— Мы расстались. Давно уже, с этой весны. Я сбежала от него в Академию.
Жесткие сильные пальцы успокаивающе пробежались по волосам.
— Ты не поняла. Эх, кошки. Слабоваты вы на… чутье. От женщины пахнет не потом мужским и не… ну ты поняла. Остро пахнет любовью. Просто несет. И влюбленная оборотница неприкосновенна для других. А ты пахнешь грустью.
Все вдруг оказалось так просто. Мальчишка хвостатый сказал – и будто морок спал с глаз и души. Была ли любовь у Агаты? Канин — завидная партия, хорош собой, умен, очень талантлив. И все. Ей его захотелось. А он – так и не дался. Тигрица просто охотилась, самозабвенно и долго. Вот и вся вам любовь.
От этого впору взвыть. Она и рыдала, вдруг обнаружив, что держится пальцами вновь уже за пушистого волка, обернувшегося вокруг горя ее мускулистым кольцом, голову положившего на колени.
Так и уснула, в соплях и слезах. И снилось ей невозможное: как бежит по лесу на четырех сильных лапах, размахивая длинным хвостом. Как мощное мускулистое тело поет каждой мышцей, роскошная серебристая шуба блестит в лучах полной луны. И огромный волк летит следом, беззвучно ее сопровождая, серый, роскошный, стремительный. От этой безудержной скачки в кошачьих ушах воздух свистит, сердце бьется восторженно, дыхание хищницы не сбивается. Впереди только радость и полный восторг.
С первыми лучами летнего солнца Агата проснулась. Было тепло, пахло вкусно. Открыла глаза, все еще чутко принюхиваясь.

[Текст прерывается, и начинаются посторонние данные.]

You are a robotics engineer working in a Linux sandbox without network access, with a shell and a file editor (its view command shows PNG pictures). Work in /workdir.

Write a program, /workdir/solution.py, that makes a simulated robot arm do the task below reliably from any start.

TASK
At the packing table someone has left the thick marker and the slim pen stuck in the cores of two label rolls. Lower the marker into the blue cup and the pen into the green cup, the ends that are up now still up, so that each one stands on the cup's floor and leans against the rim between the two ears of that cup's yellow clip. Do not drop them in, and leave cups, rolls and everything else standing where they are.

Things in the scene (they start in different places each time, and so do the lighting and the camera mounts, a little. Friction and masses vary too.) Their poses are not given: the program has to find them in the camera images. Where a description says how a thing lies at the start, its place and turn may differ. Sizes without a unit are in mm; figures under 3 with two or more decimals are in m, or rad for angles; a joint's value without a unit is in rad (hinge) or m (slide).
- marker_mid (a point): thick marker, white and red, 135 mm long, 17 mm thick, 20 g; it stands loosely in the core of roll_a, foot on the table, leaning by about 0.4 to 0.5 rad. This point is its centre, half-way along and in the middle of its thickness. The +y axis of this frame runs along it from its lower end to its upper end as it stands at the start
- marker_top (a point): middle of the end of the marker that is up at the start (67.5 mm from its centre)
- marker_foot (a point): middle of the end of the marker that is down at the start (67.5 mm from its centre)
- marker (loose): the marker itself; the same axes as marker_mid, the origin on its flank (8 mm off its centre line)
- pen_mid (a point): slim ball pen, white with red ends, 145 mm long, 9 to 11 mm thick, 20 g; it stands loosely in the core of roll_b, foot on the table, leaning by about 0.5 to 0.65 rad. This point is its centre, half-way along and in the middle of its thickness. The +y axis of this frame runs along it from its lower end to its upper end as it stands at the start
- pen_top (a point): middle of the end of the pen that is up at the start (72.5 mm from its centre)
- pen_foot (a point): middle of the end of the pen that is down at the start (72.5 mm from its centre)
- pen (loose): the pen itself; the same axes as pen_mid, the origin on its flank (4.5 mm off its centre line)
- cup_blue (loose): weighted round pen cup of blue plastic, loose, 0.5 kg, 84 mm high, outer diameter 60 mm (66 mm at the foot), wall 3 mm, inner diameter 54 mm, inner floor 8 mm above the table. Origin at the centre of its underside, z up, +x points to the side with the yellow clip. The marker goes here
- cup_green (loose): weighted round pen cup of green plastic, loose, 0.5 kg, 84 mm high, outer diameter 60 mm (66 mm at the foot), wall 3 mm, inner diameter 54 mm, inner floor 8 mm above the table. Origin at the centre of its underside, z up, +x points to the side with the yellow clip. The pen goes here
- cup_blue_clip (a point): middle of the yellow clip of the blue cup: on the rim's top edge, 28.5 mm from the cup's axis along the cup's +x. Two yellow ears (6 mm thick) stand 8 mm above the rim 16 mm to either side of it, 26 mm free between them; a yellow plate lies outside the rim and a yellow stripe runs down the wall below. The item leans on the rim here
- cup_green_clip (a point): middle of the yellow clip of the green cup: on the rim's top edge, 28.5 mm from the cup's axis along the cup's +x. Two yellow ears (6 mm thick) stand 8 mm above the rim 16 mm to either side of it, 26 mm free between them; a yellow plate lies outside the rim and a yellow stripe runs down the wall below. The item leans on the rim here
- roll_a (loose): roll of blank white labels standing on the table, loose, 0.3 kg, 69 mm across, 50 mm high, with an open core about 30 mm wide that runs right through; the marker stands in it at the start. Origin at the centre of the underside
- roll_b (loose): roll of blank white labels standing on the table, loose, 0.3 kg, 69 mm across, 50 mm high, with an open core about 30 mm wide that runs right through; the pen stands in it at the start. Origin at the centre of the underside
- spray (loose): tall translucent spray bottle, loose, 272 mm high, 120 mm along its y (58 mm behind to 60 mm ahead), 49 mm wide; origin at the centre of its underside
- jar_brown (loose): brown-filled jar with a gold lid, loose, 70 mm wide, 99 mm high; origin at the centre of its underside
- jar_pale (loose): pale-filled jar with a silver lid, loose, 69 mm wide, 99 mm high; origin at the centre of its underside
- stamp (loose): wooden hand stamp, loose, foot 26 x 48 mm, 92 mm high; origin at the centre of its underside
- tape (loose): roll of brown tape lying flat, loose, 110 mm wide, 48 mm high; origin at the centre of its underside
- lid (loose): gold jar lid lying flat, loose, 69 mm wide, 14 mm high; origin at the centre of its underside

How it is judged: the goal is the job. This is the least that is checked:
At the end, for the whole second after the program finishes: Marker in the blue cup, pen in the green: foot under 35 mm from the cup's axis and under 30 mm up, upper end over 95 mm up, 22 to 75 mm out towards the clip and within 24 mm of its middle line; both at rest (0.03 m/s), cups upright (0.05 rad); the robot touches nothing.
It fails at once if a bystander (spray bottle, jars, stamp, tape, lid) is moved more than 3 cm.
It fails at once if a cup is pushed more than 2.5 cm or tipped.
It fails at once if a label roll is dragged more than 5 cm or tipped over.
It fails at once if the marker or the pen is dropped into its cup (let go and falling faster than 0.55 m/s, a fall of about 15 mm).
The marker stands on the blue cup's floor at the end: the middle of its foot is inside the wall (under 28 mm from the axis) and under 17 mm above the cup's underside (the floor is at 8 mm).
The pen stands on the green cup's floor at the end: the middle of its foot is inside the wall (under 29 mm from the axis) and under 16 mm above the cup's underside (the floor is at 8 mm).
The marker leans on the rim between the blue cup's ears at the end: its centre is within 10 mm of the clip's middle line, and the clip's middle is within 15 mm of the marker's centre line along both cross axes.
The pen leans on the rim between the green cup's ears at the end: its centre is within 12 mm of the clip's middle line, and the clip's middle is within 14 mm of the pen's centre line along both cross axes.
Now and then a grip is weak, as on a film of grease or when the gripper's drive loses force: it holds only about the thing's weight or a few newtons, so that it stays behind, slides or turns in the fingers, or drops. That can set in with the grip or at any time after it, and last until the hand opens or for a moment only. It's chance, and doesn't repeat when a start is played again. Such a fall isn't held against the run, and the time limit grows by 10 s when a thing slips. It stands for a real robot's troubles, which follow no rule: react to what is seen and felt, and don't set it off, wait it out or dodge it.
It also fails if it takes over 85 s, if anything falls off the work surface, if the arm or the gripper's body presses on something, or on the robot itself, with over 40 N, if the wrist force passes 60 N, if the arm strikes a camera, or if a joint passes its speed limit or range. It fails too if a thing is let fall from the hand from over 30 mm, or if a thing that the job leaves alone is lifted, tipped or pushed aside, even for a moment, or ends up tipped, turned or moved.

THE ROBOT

Волка не было рядом, зато на полянке горел костерок, настоящий, потрескивали дрова. На маленькой сковородке шипели крупные куски… чего-то. Вероятно, съедобного. Две чашки глиняные стояли чуть дальше, ее маленький чайник закипал. Все было аккуратно и чинно, даже сухая одежда в сторонке лежала сложенной стопкой.
— Доброе утро, котенок!
— Сдурел?! Не называй меня так! А то станешь щенком!
— Хоть горшком, только в печку не ставь. Как хочешь, так меня и зови. Зайца не было, птицу я не поймал, уж прости.
Девушка еще раз повела носом в сторону стремительно подрумянивавшегося нечта.
— А это что? Кстати, сковородка откуда?
— Русалки кусок. Очень они тут аппетитные, знаешь ли. Не пропадать же добру? Пришиб сковородкой, разделал, порезал кусочками и…
Агата сделала такое страшное лицо, что волк не выдержал.
Ржал, словно конь. После небольшой экзекуции и обещания отправить Рудольфа домой, он таки сдался, все еще гогоча рассказал:
— Это улитки речные такие. У нас их “трунги” зовут. Вкусно, попробуй. Я сгонял на пепелище мельницы с утра, сковородку нашел и…
Вообще все, что водилось в воде Агата обожала, как и все кошки, у нее просто слюнки закапали от одуряющего запаха.
— Какие “трунги”, псина недобитая? Я рыбу по-твоему не отличу от речных слизняков?
Волк вдруг стал серьезен.
— Слизняки, значит. А скажи-ка мне, кошечка… откуда ты вдруг взялась в этом лесу?
Агата совсем растерялась. Вот это крутой поворот.
— Я.. а, ты о чем? Сказано же — заблудилась. С чего ты вообще это взял?
— С того, милый котенок, что “трунги” — это главная наша монета. Самая мелкая, последний ребенок в глухой деревне знает, что это такое. Огниво стоит два трунги. А вот эта сковородка — все десять. Так кто ты такая, баронесса Гессер? Волшебница-морф, патруля не боящаяся, магам королевским не поклонившаяся?
— Тебе зачем знать?
— Я твой оруженосец. Должен же я знать, с кем делю стол и постель? Ай! Ну хорошо, только стол.
Агата минуту раздумывала. Парень был совершенно серьезен. Кто знает, сколько еще ей придется болтаться по этому миру? Нужен был абсолютный союзник и друг. Хоть на время. А дружба, как известно, предполагала если не полную, то хоть частичную откровенность. После ночных излияний о неразделенной любви ее к Канину терять было особо уже как бы и нечего.